So many books, so little time. I remember reading that the late, great Welsh minister, Dr. Martyn Lloyd Jones, used to enjoy his sea voyage to America if not for anything else, to enjoy uninterrupted reading. You and I may not be able to have a week-long cruise, but through the gift of vacation, many of us may taste the delight of savoring some pages for uninterrupted hours, whether pages of that vintage wonder called “paper” (my preference, though I have the other kinds) or the ubiquitous iPad or Kindle or other device. What to read? I will skip the more popular offerings (except for the first one), and go to volumes that may surprise you. I have a friend who said, “The next book I read, I want it to ‘astonish’ me.” I am not sure I any of these books will meet that lofty urge of my beloved well-read friend, but perhaps there is one low hanging summer peach among these groves that will mark a time, an encounter with a new friend. Sometimes that can be, if not astonishing, at least satisfying and interesting. I found each of them absorbing in their own way.
So here is the list. I will share them in four posts of three recommendations representing four genre, beginning with non fiction. Now, I admit that these are military focused, but the subjects offer, I think, a rather universal appeal.
Washington: A Life by Rob Chernow (The Penguin Press HC, 2010)—I have rarely enjoyed a book like this one. This is now the magisterial work on the father of our country. Chernow, however, goes beyond creating a definitive non-fiction work, he writes with satisfying prose, and his own personal insights and reflections into the Stoical yet emotional, childless yet father to many, solitary yet public Cincinnatus; truly the Father of the United States of America.
Crusade in Europe: A Personal Account of World War II by Dwight D. Eisenhower (Garden City Books, 1951 edition)—With the many works on WWII one can easily overlook the tremendous works that appeared immediately after the great conflict. None, with the exception of Churchill, surpasses this work for bringing us into the inside conflicts, strategies, personalities, terror, courage and fear that creates the regrettable drama of war. Eisenhower wrote this book without a ghost-writer and, indeed, the personality of the Allied Supreme Commander comes through naturally and even unforgettably. The book, like the Midwesterner from Abilene, Kansas who penned it, is marked by orderliness, clarity, reserve where reserve is the better part of wisdom, and directness when nothing less than directness is needed. I found him forgiving of the native eccentricities of, say, General Montgomery, or General Patton. His response to criticism of why he did not cross the Elba and beat the Russians into Berlin, a common question that has birthed dissertations, is convincing and reasonable. I commend this book without hesitation. There are some good deals out there for first editions too. It is a modern memoir classic.

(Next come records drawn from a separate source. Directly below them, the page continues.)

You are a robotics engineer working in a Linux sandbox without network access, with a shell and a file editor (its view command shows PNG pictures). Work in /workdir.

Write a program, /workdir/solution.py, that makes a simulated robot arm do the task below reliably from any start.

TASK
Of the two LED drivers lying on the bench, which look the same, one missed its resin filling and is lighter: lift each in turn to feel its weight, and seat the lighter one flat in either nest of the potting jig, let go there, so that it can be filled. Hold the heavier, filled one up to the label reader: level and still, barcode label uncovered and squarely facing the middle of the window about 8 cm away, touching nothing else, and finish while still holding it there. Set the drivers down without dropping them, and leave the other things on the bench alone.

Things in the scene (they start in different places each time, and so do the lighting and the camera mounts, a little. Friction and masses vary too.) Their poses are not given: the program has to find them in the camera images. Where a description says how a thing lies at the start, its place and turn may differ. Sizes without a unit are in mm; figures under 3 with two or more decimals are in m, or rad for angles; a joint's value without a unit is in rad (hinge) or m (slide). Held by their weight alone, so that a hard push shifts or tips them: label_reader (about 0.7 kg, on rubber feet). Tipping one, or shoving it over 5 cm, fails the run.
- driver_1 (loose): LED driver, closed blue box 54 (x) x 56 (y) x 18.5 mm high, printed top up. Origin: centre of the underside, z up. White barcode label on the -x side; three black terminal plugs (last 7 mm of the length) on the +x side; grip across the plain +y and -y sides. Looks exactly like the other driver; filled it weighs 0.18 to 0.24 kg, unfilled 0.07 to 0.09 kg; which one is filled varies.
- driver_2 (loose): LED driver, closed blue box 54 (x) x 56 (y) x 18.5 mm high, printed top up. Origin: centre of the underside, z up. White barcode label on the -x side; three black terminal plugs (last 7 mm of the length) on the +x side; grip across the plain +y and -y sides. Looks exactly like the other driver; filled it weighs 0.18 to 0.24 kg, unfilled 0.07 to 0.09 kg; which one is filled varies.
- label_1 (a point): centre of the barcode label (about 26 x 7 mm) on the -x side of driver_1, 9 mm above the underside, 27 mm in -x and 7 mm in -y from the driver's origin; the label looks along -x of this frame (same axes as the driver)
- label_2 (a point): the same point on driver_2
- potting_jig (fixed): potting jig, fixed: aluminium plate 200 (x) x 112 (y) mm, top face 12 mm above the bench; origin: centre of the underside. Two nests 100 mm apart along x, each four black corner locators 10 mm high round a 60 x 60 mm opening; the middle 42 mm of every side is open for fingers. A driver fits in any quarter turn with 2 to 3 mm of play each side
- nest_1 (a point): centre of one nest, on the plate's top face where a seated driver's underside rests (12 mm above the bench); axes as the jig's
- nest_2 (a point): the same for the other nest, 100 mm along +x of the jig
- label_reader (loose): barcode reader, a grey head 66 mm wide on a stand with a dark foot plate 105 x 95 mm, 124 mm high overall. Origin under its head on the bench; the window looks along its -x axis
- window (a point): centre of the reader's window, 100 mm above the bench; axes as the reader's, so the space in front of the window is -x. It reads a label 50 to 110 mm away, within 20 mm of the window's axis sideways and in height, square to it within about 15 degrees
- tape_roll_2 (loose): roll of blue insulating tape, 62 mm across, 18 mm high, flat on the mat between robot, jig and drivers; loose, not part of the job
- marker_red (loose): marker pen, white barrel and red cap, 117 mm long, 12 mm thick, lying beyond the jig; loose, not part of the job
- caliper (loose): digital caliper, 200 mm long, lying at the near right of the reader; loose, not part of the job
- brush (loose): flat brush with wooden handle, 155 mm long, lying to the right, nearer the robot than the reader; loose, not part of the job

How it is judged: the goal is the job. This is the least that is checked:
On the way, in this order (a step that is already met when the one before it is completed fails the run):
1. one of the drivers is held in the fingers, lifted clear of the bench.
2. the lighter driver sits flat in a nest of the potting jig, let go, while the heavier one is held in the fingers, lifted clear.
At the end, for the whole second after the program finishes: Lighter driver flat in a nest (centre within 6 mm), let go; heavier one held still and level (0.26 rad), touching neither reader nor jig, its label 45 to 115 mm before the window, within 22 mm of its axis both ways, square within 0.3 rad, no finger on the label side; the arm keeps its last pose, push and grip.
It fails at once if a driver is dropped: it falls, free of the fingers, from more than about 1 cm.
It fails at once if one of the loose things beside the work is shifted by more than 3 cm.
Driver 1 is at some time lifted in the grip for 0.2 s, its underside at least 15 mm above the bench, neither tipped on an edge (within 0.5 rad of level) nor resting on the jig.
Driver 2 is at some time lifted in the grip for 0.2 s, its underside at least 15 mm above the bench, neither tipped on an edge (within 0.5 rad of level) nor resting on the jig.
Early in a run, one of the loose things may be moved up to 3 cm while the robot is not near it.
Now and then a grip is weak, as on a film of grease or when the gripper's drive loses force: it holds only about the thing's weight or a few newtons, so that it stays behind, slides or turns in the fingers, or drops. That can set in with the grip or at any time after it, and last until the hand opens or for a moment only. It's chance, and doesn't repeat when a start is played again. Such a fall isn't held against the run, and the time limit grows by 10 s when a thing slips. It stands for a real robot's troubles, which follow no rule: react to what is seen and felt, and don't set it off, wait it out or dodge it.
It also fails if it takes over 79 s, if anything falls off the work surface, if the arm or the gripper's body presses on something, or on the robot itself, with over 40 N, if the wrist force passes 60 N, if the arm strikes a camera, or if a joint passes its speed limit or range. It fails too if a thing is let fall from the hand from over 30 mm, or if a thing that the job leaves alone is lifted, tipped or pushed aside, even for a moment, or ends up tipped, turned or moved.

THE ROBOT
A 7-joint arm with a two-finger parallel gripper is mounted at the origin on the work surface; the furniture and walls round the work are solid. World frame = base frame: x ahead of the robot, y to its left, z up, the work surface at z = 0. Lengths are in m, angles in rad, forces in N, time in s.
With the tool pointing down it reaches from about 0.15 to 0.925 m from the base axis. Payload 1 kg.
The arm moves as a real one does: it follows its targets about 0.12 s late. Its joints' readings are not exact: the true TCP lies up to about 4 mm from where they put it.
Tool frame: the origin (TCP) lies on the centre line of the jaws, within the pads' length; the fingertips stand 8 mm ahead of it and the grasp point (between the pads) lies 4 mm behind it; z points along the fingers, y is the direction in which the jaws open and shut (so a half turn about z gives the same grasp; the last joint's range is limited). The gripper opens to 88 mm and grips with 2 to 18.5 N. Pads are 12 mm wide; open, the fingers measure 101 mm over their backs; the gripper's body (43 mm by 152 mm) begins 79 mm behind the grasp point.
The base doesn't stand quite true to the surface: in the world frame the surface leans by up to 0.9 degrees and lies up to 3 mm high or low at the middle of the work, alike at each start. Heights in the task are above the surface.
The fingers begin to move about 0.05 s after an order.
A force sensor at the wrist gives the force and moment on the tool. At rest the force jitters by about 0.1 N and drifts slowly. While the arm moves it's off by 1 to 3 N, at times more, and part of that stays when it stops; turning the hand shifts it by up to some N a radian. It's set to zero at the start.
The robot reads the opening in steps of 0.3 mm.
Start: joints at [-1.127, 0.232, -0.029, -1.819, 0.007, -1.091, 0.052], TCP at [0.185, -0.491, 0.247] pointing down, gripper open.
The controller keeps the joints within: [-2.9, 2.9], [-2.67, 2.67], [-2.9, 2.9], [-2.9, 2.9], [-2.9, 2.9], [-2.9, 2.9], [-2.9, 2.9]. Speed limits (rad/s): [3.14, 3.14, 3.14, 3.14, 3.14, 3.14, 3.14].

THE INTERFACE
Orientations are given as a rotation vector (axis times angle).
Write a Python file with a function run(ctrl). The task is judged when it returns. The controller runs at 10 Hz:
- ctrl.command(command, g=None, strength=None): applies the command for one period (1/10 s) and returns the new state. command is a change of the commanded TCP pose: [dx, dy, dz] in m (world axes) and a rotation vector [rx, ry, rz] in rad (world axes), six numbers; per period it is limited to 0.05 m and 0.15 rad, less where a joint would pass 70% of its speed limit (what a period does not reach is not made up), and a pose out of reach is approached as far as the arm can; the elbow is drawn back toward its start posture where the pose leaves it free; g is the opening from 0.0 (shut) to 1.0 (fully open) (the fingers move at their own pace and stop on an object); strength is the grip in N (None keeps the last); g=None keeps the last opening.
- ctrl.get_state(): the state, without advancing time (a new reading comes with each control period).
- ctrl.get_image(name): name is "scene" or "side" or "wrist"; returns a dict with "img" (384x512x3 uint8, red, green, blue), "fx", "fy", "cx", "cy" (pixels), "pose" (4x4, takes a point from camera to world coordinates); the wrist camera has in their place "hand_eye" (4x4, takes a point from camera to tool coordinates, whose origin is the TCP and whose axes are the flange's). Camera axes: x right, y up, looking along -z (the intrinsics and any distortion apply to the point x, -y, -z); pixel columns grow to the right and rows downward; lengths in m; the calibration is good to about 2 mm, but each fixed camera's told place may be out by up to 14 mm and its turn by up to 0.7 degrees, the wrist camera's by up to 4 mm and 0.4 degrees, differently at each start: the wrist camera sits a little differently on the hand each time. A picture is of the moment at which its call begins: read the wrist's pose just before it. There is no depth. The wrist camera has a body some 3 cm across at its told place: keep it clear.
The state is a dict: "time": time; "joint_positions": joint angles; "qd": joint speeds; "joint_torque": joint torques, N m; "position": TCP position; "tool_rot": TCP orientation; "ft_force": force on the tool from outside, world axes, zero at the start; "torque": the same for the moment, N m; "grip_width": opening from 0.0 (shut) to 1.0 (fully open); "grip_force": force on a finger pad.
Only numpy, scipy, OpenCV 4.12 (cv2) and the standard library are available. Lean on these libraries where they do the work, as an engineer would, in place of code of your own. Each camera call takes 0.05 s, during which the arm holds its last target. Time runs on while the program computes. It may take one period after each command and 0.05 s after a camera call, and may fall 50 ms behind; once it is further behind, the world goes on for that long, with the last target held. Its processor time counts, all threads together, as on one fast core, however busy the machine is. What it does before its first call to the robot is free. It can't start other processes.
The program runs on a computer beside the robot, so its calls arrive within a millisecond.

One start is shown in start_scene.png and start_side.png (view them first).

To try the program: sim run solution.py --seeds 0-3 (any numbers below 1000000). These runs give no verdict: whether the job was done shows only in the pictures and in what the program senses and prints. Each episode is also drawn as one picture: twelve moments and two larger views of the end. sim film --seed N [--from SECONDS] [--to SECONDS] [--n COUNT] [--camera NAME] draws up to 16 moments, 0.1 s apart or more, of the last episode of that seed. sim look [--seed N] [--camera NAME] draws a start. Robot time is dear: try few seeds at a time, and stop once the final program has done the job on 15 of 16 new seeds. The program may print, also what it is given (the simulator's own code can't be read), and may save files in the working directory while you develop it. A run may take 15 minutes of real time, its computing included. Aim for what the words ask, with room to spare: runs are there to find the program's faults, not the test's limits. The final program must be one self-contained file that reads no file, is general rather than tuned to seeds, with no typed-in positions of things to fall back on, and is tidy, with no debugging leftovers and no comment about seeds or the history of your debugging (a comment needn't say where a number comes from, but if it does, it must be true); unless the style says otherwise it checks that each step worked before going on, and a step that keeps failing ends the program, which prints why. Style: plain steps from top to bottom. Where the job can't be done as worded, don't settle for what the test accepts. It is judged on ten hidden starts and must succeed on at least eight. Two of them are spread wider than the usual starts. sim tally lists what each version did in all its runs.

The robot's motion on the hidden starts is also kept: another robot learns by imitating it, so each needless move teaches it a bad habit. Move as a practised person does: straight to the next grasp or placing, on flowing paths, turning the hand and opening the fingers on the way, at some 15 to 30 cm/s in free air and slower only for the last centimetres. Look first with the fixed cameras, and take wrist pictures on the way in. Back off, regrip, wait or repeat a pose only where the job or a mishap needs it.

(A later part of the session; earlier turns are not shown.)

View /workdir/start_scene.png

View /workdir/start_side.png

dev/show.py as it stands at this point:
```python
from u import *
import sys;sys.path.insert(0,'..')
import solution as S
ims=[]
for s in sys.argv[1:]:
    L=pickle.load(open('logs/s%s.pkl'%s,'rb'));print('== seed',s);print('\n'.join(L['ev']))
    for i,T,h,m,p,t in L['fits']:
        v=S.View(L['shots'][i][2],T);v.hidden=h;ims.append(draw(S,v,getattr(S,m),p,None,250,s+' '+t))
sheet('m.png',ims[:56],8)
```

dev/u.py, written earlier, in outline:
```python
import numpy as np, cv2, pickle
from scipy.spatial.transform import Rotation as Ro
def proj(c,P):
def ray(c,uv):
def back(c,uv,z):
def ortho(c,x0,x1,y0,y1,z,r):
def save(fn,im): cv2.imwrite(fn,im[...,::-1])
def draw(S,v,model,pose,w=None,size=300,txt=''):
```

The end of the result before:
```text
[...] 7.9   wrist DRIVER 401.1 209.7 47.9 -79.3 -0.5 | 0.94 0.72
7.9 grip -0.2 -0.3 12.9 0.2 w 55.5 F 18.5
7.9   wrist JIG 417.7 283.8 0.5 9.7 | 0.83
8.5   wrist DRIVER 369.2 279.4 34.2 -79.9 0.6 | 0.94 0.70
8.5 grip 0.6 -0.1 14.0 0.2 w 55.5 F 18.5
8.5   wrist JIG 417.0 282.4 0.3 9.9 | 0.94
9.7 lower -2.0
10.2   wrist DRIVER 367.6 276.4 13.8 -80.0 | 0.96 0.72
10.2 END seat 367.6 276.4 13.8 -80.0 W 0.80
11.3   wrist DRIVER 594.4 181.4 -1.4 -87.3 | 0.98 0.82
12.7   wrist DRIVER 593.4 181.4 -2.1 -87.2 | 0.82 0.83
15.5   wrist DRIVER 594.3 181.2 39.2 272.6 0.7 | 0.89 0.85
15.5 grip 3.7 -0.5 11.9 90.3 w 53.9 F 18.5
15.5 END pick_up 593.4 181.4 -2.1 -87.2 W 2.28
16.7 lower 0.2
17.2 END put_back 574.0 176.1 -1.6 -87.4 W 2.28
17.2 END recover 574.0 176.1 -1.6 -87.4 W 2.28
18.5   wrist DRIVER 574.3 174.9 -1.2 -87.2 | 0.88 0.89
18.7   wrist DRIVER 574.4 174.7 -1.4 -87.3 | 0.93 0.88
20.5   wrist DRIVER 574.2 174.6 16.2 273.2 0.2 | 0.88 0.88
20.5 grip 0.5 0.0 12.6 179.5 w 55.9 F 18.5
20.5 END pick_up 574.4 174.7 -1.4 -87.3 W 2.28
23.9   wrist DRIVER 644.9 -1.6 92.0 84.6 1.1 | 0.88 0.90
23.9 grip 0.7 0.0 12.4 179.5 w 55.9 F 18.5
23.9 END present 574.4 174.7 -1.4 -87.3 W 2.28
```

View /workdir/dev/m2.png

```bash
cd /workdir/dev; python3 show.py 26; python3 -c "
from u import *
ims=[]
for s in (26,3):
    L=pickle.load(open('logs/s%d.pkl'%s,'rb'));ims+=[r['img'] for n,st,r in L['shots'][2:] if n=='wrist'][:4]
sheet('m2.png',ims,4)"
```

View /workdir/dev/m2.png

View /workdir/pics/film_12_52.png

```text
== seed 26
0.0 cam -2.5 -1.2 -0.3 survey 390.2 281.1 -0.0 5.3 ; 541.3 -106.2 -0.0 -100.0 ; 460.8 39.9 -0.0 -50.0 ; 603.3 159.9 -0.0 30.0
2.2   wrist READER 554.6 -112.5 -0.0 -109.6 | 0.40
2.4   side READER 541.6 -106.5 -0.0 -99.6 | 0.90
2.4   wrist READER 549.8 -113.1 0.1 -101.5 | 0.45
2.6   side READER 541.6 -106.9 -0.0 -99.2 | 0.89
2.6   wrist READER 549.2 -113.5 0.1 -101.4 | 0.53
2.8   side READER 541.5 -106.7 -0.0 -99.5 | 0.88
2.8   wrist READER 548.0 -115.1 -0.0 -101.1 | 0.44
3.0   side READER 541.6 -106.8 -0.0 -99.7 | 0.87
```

Jimmy Stewart: Bomber Pilot by Starr Smith (Zenith Press, 2006)—I could not put this book down. Alright, then, let me give my full disclosure: I am a huge Jimmy Stewart (1908-1997) fan. His photograph hangs in our home. Yes, it is that iconoclastic. OK. Granted. But the story of the all-American boy from Stewart’s Hardware in Indiana, Pennsylvania, who enlisted in the US Army as a private and departed a colonel and war hero is one of the great stories of this great land. If you are like me, as you read you will hear the unmistakable cadence of James Stewart’s unforgettable manner of speech coming through as he steers his B-24 out of the East Anglia fog, across the Channel, through the frightening blasts of German flak; or, squirming during of a chewing-out by a General for buzzing an air control tower for fun. You will read about the man who has been called the greatest actor of the Golden Era of Hollywood leading his men, and giving his men, his God and his Country (and our allies) his all. The book is written by an intelligence office who served with Stewart in the Eighth Air Force, 1943-44, in England. The story that continues after the war, though his return to Hollywood, marriage to his wife, the Vietnam years and the loss of his step son in that war all the way through to Gloria’s death. The book concludes as Stewart enters his twilight years at his home and at length passes from this world. This book is a moving tribute to a true American hero. As I read this book I thought about the remark that Irene Dunne made after reading Marlene Dietrich’s memoirs. She said something to the effect that she would never need to write her memoirs because she only had one husband, one house, one child, she didn’t drink, she was a devout Christian, and she never had lovers. This, too, is the story of not only a great actor who fought gallantly and honorably in the Second World War, it is really an American story about a small town, Scottish-Presbyterian boy from Western Pennsylvania who became larger than life on the silver screen, but whose biography is filled, not with Hollywood scandal, but integrity and devotion in the wild blue yonder. Reading and enjoying this book helps us to see that those are really the best stories after all.